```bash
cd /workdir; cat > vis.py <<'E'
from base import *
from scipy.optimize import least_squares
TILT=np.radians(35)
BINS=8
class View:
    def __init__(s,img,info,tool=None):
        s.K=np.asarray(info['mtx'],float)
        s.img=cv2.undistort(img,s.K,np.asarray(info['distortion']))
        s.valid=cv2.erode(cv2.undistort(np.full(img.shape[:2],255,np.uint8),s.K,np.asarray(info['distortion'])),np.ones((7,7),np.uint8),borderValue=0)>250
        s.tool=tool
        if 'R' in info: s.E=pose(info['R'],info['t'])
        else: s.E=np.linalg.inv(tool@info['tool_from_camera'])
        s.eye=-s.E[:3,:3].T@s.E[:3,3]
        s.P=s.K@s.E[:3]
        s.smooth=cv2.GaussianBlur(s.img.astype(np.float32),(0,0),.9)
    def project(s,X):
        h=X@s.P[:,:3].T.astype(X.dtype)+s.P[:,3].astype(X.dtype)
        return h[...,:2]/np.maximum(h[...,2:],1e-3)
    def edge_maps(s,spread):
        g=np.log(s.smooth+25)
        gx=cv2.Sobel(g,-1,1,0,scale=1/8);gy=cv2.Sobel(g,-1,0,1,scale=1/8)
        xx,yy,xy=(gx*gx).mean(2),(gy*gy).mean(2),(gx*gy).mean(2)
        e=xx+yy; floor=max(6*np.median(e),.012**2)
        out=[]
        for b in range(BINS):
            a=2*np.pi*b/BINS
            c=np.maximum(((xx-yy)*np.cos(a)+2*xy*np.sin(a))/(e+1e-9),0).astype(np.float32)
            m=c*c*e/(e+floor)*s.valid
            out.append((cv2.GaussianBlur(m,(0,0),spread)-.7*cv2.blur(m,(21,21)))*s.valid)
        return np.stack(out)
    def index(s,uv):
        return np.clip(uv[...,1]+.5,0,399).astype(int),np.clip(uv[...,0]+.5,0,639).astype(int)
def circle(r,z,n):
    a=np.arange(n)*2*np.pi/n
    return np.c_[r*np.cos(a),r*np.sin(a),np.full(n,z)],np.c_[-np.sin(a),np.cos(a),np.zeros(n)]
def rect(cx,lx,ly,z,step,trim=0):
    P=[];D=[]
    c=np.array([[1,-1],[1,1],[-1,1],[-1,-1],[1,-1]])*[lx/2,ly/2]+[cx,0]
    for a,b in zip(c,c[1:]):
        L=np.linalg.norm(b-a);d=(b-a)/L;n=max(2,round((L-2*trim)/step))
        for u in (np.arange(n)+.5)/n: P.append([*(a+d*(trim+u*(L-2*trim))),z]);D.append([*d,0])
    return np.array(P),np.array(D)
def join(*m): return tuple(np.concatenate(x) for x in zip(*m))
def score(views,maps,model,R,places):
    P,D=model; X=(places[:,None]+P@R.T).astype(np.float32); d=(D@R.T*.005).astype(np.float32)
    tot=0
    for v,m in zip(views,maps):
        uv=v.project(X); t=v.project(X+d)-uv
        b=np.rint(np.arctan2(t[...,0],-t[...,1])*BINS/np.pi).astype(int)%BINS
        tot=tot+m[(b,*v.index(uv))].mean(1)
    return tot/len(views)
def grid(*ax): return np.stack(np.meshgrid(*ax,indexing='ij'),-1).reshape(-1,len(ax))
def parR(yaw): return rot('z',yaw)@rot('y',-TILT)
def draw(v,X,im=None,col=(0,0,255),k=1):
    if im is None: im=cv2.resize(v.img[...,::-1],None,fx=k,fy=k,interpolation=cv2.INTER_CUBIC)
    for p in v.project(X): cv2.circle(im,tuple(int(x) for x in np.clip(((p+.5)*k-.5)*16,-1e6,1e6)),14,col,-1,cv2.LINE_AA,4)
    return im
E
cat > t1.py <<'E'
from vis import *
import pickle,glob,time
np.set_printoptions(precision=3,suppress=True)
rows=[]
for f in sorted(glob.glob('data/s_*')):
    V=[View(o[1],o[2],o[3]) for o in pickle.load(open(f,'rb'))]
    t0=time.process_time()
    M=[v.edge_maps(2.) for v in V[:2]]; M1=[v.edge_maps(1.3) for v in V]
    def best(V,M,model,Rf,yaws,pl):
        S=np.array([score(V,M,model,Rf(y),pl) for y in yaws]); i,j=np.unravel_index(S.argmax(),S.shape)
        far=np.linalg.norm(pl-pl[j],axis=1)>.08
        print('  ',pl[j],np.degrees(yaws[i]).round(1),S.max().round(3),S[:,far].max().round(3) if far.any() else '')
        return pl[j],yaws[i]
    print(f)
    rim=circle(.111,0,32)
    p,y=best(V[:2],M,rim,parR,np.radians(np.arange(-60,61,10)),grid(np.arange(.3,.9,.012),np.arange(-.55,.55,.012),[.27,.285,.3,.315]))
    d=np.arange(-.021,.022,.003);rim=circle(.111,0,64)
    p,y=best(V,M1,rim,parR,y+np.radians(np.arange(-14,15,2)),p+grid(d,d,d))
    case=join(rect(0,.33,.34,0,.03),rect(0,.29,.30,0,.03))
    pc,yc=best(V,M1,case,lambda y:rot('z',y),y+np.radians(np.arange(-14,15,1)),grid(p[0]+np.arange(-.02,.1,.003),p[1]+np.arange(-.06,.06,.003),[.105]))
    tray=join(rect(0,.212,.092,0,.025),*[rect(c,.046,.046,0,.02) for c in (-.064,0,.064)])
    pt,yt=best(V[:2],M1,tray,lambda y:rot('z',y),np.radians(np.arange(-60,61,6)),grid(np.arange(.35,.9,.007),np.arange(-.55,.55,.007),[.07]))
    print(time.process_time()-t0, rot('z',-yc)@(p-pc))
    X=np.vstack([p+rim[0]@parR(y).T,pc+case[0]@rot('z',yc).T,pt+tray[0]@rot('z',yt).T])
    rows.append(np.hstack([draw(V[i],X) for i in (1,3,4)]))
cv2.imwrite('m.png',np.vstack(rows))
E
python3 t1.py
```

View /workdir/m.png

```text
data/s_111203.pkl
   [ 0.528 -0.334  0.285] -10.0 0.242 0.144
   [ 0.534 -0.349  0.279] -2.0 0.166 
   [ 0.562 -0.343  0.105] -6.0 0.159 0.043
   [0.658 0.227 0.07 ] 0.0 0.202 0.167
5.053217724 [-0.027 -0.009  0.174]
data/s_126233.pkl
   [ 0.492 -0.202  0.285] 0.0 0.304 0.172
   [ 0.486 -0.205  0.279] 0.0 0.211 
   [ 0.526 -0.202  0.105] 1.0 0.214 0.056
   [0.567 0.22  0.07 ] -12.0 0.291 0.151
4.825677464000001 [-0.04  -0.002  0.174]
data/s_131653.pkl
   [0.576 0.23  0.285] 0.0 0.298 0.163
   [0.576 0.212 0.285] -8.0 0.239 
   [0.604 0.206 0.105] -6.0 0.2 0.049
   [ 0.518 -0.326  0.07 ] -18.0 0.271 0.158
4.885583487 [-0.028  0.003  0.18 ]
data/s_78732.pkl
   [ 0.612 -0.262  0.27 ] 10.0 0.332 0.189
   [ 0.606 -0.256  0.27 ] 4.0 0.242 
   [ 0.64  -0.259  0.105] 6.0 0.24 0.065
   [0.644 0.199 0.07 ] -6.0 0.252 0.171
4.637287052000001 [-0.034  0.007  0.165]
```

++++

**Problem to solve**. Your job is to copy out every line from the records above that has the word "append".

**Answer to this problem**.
            out.append((cv2.GaussianBlur(m,(0,0),spread)-.7*cv2.blur(m,(21,21)))*s.valid)
        for u in (np.arange(n)+.5)/n: P.append([*(a+d*(trim+u*(L-2*trim))),z]);D.append([*d,0])
    rows.append(np.hstack([draw(V[i],X) for i in (1,3,4)]))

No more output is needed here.